Happy New Years, everyone!
Performing a detailed and regular analysis of personal finances sucks. It’s also indescribably important if you want to retire early and with confidence that you’re really ready.
So after a 2 year hiatus and many requests from the awesome and loyal readers of this site, I’ve decided to bring back my monthly financial reports that I used to write. I quit writing them in January 2012 because, well, they were boring for me to write and they started to all look the same. At the time I didn’t think much of the decision, but it’s been two years and I still get requests from both new and old readers to bring them back. The public has spoken.
With that said, I do plan on making a few changes to the content and format.
First, I’ll no longer be publishing my salary from my 9-5 job. This is because it varies so much from month to month that it can be misleading or confusing. Some months I get 2 paychecks, others I get 3. Other times I’ll get bonuses or vested stock option. And while all this variation occurs, it means absolutely nothing towards my real goal of retiring and living comfortably on my passive income. This is why I only want to focus on my passive income and any money my wife and I make on the side doing things we enjoy.
Second, I’ll no longer be publishing my total net worth. When I started out this early retirement journey, I published my net worth because I had just read Your Money or Your Life and Early Retirement Extreme, which mostly concentrated on the 3% Safe Withdrawal Rate strategy (SWR). In other words, my ability to retire was directly proportional to my net worth, not my passive income. In the past 2.5 years however, I’ve spent a lot of time transitioning my investments to dividend stocks, interest yielding bonds, real estate investments, and other income generating investments. So now I prefer to track my actual passive and enjoyable income, rather than a fictional (although empirically reasonable) SWR.
This change in approach is heavily inspired by my revised model of wealth, and something you might want to research and consider if you’re on the same path. I won’t and legally can’t recommend this same strategy for you, it’s just a model that I’m most comfortable with.
I’ve also found this investment model of looking at passive income to be a lot more fun. I take great pleasure watching my passive income grow and see investments cover specific monthly budgets.

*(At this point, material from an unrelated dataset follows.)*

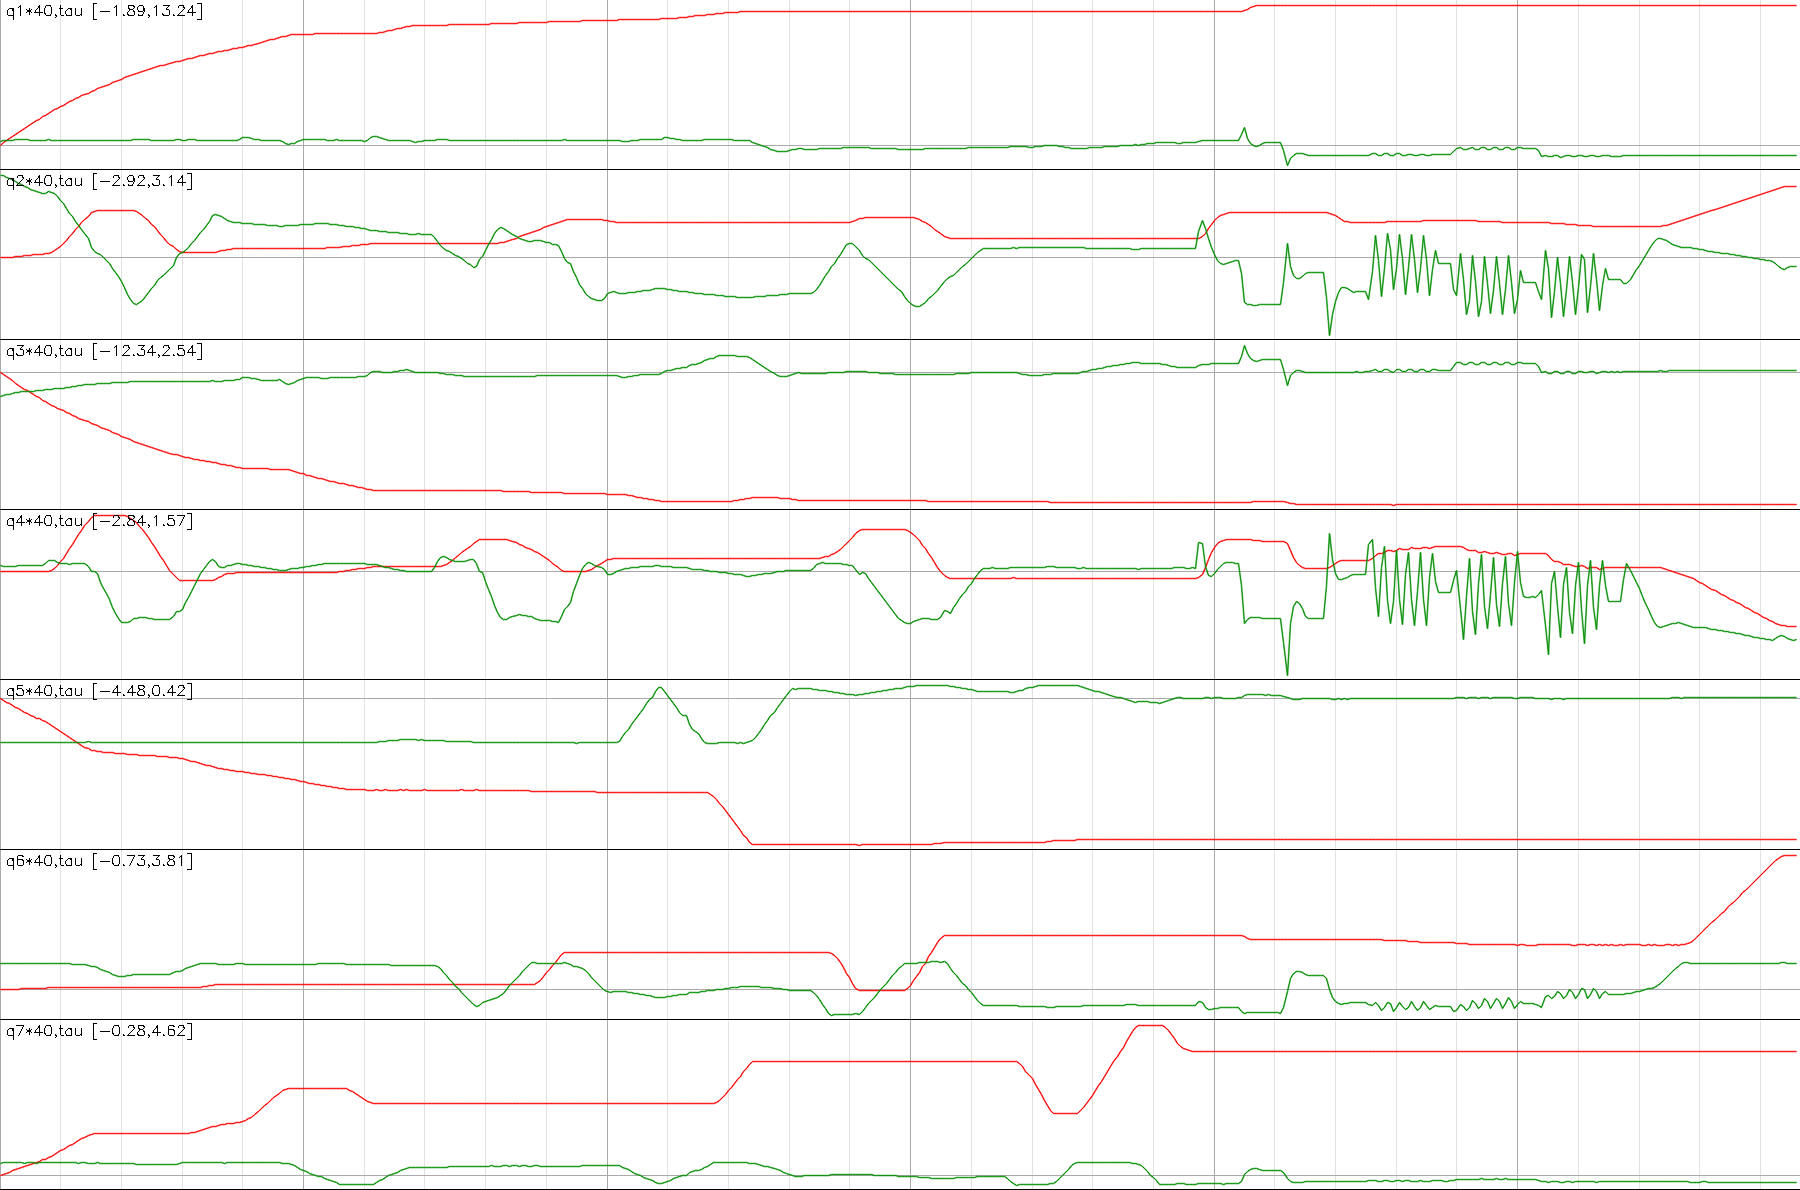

Hey look honey, Aflac (AFL) is now paying our monthly electric bill! And Pfizer is paying for our electric, gas, and water!
Better yet, this doesn’t just start once you have hundreds of thousands of dollars or you reach FI. Even after you invest your first $5000 into a dividend yielding stock at a 4% yield, that’s still $200/year and $16.67/month! That alone can be put into real terms! You could make that your monthly alcohol budget, covering two $8 six packs per month. You now have a lifetime supply of beer. But it gets better. A few months later, you might see the dividend rise 10% even though you haven’t invested any more into that stock. This means your income rises to $220/year, $18.33/month. Now you’re drinking the $9 import beers.
Tracking income and forgetting net worth also increases the significance of side income created from various entrepreneurial venture. This makes those side gigs more immediately enjoyable to watch grow, it also motivates your desire to make them grow. Maybe this isn’t for everyone, but it certainly is for me and anyone else born with an entrepreneurial spirit.
You can watch as many football games you want, you’ll still be a terrible quarterback. You can watch every youtube clip of great public speeches, you’re still gonna suck at the podium if you haven’t done it before. And when it comes to finances, I can’t stress enough how writing these income & expense reports changed my financial health and perspective. It helped me drive down my expenses by over 50%, and put some real focus on my income growth – all while improving my happiness in life.
Reading my progress may be motivational and give you ideas, but it won’t make you a great quarterback or an exceptional public speaker. And so my challenge to you…
If you have a goal to achieve financial independence, start tracking a similar monthly report. You are free to do this anywhere you want – start your own blog (and send me the link!), create a Google Doc, or keep it in a notepad and let us all know how you’re doing.
I’d also like to offer up my own space here at BNL if there’s interest from people here. I could set up a lightweight forum for people to track their progress using a similar (or different) format than I’ll be using to track my progress. You could update your monthly reports, and have others see it as well. I think it would be a lot of fun if we got enough people tracking their own progress, learning from each other, advising each other with new money saving ideas, and encouraging and motivating other’s to continue their journey. If this interests you, let me know in the comments below or by clicking on the “Contact Me” link. If there’s interest, I’ll set something up before the end of the month.
FYI, I only spend about 2 hours at the end of each month to track my finances. That’s all it takes because I do all the tracking automatically through Quicken Home and Business. I just bought the new 2014 edition a few weeks ago, and prior to that I’d still been using the 2011 edition of Quicken (and prior to that the 2007 edition). In other words, the price looks expensive at first, but it’s pretty cheap if you only buy it every 2-3 years. Alternatively, Mint.com is a free web-based version. Mint is good too if you’re on a tight budget, but I definitely prefer Quicken and I’ve found that it pays for itself simply by helping me reduce my expenses (not to mention saves me a ton of time).
So let me know if you’re interested! Whether you’re $20K in debt, or have $1M saved, I’m confident this could help you improve your financial health.